Another concern raised by employers is the EEOC's suggestion that an employer will not be able to shield itself from Title VII liability by relying on state or local laws prohibiting the employment of individuals with certain criminal convictions. Instead, an employer who excludes an applicant based on state or local law must still demonstrate that its actions are both job-related and consistent with business necessity.
Bloomberg BNA: How are you seeing employers use social media in the hiring and recruitment process while complying with federal EEO laws and regulations?
Toth: Social media background checks are fairly common these days and can range from individual hiring managers "Googling" a job applicant to contracting with a third-party to conduct comprehensive social media background checks.
This practice has left federal and state legislators scrambling to enact new laws in an effort to prevent employers from unduly intruding into an applicant's private matters. For instance, on Aug. 1, Illinois became the second state to pass a law banning companies from asking employees or job applicants for their login information for social networks. Maryland was the first state to pass such a law.
This does not mean that employers have given up using social media as a recruiting tool. Smart employers, however, understand the inherent risks associated with acquiring information in cyberspace that could relate to a candidate's protected class status.

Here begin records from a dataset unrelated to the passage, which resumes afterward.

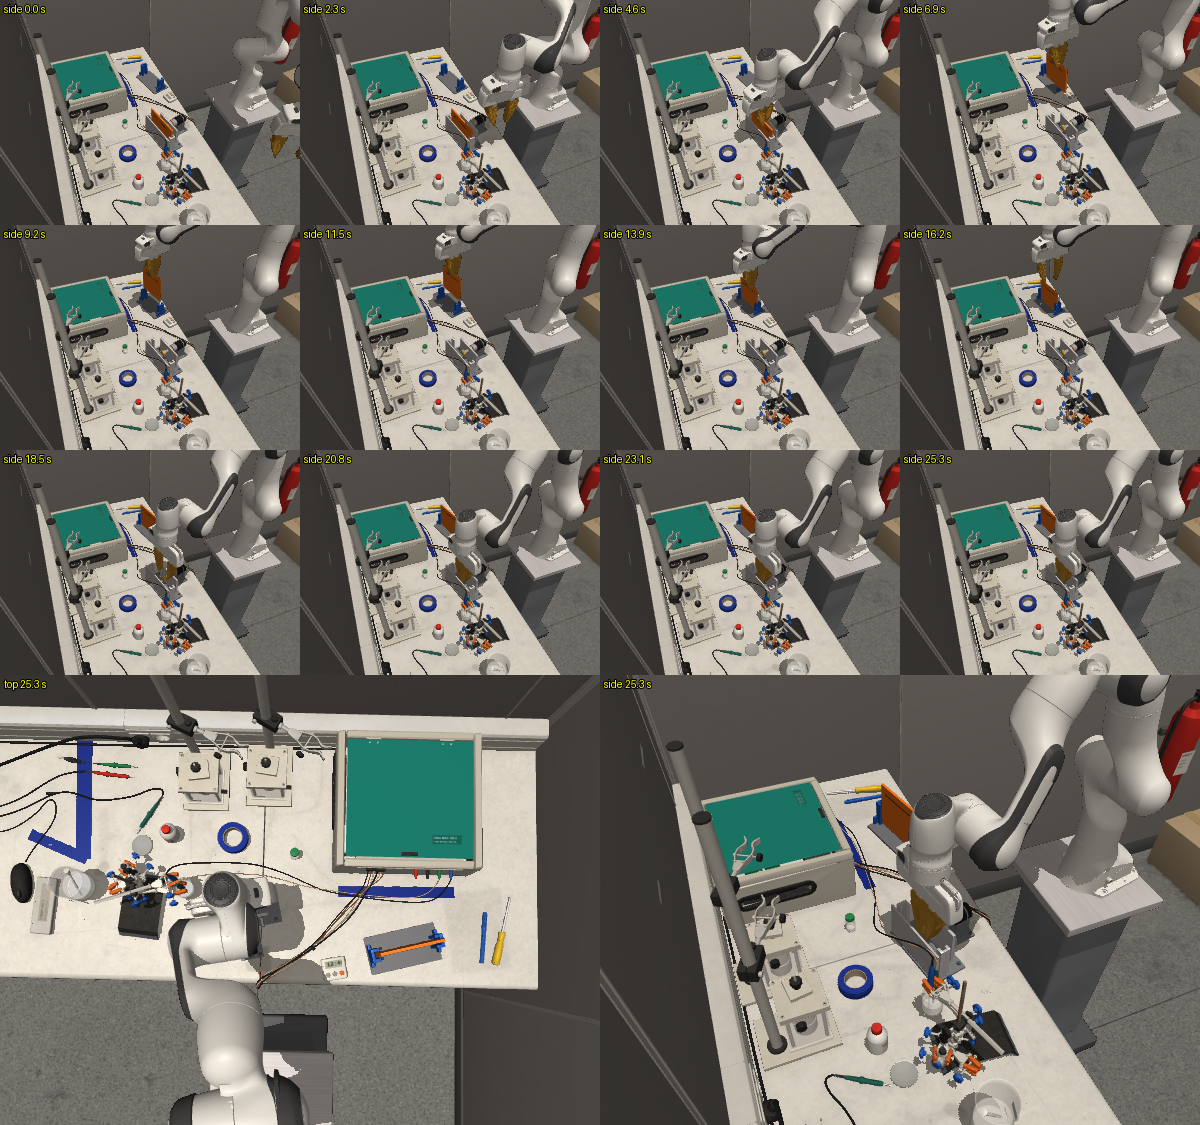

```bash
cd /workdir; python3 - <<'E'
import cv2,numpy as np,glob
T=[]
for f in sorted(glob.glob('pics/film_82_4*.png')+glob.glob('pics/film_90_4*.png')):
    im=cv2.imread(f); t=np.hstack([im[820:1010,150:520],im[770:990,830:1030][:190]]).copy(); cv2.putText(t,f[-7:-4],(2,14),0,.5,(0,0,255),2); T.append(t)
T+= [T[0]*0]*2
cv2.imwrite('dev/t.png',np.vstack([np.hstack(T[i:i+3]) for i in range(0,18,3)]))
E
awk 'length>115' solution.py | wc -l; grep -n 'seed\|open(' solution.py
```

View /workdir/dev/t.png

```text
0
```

Most employers are also aware that candidates should not be rejected solely for posting unflattering comments about their current employers or others on Facebook (which could constitute "protected concerted activity" in the view of the National Labor Relations Board). Employers who successfully use social media as a hiring tool have clear and consistent guidelines on how they use this information.
Many times, these companies limit searches to information that is publicly available. Another growing practice is to have searches performed by third-party experts rather than the employer or any of its decisionmakers. The third party screens out information the employer should not consider and takes steps to ensure that all searches are uniformly conducted.
Another growing trend is for companies to notify applicants of their search practices and to expressly state that social media searches are a part of that process.
Indeed, some state statutes, such as California's Investigative Consumer Reporting Agencies Act, arguably require notification whenever an employer obtains a report containing information regarding an applicant's character, general reputation, personal characteristics or mode of living--regardless of whether that information comes from a consumer reporting agency or an internet search.
Bloomberg BNA: What are a few federal court cases, especially EEOC-initiated litigation, that you are paying close attention to?
Toth: The EEOC is pursuing cases where it believes that an employer's use of applicant criminal histories is discriminatory. Earlier this year, the EEOC entered into a conciliation agreement with Pepsi for $3.13 million based on allegations that Pepsi discriminated against African-American applicants by considering criminal histories in the hiring process. A number of other cases, such as EEOC v. PeopleMark and EEOC v. Freeman are currently pending and involve similar issues. [Editor's Note: On Aug. 14, the U.S. District of Maryland ruled in EEOC v. Freeman that the EEOC must sit for a deposition on the use of criminal background checks in hiring agency's employees.]